Vintage Computer Festival 8.0
Sellam Ismail writes "The 8th annual Vintage Computer Festival is being held on November 5th & 6th at the Computer History Museum in Mountain View, California. The highlight of this year's event is a Homebrew Computer Club retrospective featuring a panel of original members of the Club including Steve Wozniak, Lee Felsenstein, and others. VCF 8.0 also brings the return of the Nerd Trivia Challenge, a game show style trivia contest for hardcore computer history buffs, and for the first time is hosting the award presentation ceremony for the International Obfuscated C Code Competition."
Other computing luminaries were noticably absent from the gala affair including Drs. J Presper Eckert and John Mauchly, designers of the ENIAC machine. The creator of the Antikythera Mechanism was also not in attendence.
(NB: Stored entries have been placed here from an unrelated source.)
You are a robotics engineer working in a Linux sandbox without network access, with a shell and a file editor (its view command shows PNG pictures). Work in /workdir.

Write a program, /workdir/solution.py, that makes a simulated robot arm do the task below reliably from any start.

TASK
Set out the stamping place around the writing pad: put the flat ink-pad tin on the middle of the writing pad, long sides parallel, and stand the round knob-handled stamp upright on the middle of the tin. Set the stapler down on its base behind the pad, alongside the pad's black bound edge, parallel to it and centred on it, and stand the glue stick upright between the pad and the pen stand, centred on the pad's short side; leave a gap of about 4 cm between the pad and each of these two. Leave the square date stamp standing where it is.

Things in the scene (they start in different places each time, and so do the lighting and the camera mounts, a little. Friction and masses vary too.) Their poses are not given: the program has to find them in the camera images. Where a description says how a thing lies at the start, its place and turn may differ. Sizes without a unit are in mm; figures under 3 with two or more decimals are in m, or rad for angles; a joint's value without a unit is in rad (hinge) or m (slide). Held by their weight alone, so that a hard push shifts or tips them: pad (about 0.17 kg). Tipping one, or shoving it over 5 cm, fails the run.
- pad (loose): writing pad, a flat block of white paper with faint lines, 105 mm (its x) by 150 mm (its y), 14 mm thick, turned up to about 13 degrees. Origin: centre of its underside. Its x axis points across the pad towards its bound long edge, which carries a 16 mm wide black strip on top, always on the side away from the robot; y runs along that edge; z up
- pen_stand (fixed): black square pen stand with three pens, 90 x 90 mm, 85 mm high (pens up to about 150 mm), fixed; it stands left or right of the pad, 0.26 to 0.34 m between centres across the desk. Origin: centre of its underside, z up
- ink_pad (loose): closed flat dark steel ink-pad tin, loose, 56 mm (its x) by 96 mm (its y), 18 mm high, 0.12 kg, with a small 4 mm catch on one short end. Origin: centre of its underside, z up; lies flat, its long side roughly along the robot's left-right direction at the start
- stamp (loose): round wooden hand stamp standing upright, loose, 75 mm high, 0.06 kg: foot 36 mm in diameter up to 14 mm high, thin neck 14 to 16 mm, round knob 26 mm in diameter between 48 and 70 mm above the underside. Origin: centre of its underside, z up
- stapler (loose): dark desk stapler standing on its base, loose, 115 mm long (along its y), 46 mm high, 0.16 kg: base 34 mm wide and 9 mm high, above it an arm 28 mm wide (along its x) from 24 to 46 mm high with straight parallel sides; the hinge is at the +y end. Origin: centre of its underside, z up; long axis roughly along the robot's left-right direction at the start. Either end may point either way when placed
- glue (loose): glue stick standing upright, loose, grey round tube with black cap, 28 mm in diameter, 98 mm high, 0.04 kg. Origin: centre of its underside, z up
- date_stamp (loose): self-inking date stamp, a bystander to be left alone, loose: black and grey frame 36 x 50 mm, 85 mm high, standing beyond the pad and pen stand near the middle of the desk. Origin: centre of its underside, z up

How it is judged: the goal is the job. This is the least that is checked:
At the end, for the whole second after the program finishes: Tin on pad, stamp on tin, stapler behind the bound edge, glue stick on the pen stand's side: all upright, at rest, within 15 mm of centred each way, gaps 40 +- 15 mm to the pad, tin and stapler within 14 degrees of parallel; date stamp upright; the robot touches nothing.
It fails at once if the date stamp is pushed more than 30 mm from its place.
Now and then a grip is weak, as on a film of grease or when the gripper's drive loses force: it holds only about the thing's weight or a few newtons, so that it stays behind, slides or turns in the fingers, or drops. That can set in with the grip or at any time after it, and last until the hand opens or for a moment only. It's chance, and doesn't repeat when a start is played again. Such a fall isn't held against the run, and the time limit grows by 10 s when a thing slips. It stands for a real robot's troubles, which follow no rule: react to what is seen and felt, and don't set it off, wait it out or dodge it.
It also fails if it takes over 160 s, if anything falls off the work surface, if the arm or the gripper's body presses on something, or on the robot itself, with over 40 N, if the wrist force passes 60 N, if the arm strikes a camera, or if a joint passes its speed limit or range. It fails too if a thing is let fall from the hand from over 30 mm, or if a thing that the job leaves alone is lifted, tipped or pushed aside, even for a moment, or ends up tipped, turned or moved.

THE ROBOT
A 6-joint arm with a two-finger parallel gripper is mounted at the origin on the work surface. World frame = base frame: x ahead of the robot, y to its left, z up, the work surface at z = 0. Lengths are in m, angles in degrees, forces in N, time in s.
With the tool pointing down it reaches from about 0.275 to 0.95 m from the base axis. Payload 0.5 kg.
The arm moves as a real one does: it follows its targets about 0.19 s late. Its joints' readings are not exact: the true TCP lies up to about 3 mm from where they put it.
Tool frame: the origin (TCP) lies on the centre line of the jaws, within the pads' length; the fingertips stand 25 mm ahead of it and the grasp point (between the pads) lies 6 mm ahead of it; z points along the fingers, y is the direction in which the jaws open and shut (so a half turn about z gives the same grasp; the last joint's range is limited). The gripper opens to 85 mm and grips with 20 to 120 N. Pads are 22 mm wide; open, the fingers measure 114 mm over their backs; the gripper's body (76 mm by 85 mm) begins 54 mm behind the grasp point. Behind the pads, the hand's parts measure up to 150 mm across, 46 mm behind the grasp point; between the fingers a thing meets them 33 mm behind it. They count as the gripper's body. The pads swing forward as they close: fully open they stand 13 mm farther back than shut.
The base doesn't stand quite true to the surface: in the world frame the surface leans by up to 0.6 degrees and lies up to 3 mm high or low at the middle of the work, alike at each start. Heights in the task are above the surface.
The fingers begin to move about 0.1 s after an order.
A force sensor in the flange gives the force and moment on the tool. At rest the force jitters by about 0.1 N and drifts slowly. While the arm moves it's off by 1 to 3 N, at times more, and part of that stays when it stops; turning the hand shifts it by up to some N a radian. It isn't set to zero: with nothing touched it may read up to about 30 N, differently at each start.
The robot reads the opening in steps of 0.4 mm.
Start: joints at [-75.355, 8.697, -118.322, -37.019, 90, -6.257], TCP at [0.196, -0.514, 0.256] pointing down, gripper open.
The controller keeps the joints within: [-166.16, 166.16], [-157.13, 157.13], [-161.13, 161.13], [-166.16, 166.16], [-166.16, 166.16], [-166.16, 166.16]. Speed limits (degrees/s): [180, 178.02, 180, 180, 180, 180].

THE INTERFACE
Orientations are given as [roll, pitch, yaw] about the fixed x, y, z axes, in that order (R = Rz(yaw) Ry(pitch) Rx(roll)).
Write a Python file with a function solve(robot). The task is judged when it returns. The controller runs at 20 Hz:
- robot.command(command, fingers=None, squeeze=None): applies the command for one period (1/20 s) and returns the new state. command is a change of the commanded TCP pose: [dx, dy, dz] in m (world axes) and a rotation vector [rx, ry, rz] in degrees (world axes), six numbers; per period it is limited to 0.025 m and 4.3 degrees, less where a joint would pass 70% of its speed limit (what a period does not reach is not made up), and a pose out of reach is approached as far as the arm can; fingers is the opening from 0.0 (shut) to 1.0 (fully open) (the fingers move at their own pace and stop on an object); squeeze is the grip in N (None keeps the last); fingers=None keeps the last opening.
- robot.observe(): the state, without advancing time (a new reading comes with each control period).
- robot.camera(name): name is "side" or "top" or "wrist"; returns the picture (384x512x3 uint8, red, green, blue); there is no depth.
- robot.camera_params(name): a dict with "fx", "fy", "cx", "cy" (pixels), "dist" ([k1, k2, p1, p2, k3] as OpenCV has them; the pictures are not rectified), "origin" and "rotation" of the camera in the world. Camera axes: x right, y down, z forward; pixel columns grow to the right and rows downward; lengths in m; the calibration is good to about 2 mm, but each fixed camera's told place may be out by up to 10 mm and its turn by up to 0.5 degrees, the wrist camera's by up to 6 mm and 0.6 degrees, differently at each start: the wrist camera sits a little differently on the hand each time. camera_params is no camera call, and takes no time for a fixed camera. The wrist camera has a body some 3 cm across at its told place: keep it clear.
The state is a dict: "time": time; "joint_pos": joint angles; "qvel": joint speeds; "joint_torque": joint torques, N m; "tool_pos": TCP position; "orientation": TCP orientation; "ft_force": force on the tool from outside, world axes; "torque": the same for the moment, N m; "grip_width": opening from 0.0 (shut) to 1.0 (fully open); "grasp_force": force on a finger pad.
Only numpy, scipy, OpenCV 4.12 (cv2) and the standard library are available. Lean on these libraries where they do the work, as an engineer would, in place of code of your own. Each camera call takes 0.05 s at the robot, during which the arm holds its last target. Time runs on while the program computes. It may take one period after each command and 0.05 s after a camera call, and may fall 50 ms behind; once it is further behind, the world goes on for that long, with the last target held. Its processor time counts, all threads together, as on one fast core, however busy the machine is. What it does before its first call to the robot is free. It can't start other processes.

Conference organizers said that the originator of the ancient greek computer was unknown, so it was understandable that an invitation was not sent. Similar reasons were given for not inviting the designer of the abacus.
"Rocky Rococo, at your cervix!"
I have a 1.6 Ghz WXP box. I would love to have a 19 second boot time...
I wonder if any of the Obfuscated C Code was ever folded into commercial products? Or mission critical enterprise applications?
I'l gladly give up knowledge of 100% of the internals in exchange for the power of OS X on a G5, but those old machines do provide a pleasant simplicity.
Two wrongs don't make a right, but three lefts do.
An RPC-4000. Picture here:
http://home.att.net/~lgaska/images/rpc-4000.jpg
If memory serves me correct, it had 4096 words of rotating drum meemory. Paper tape or Flexowriter input. It was great.
Yes, I am older than dirt.
Pity I can't send my school's 'Sysadmin' there for retraining. He might actually pick up a few new tips too.....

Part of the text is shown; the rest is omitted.